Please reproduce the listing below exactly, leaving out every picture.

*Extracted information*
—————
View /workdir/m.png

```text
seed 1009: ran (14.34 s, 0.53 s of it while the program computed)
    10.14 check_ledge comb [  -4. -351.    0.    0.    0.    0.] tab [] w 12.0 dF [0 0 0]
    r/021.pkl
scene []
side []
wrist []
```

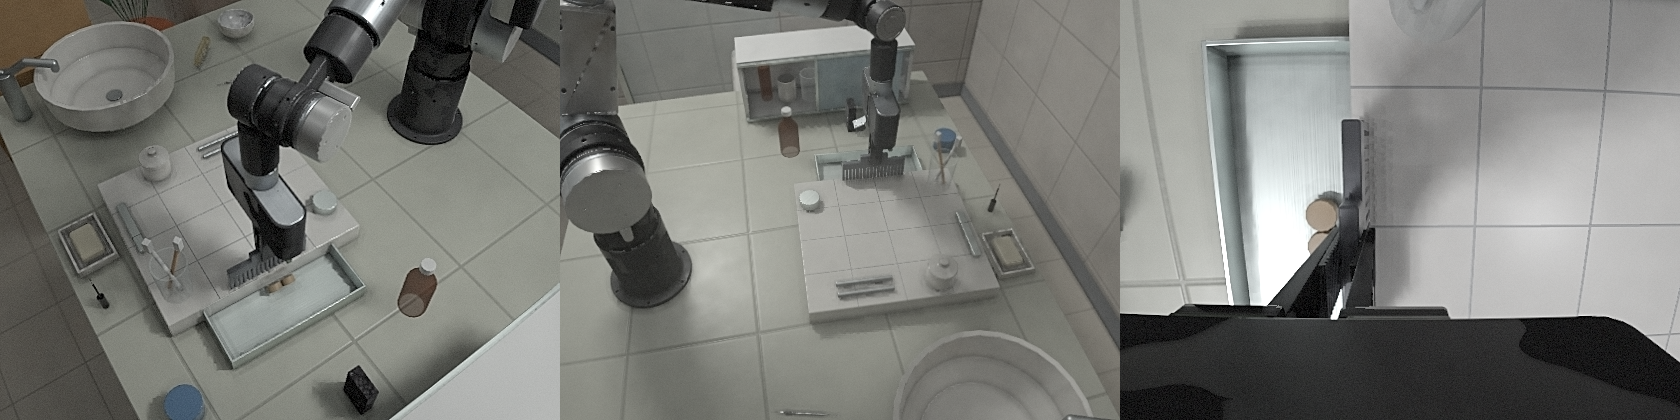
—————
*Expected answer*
View /workdir/m.png

```text
seed 1009: ran (14.34 s, 0.53 s of it while the program computed)
    10.14 check_ledge comb [  -4. -351.    0.    0.    0.    0.] tab [] w 12.0 dF [0 0 0]
    r/021.pkl
scene []
side []
wrist []
```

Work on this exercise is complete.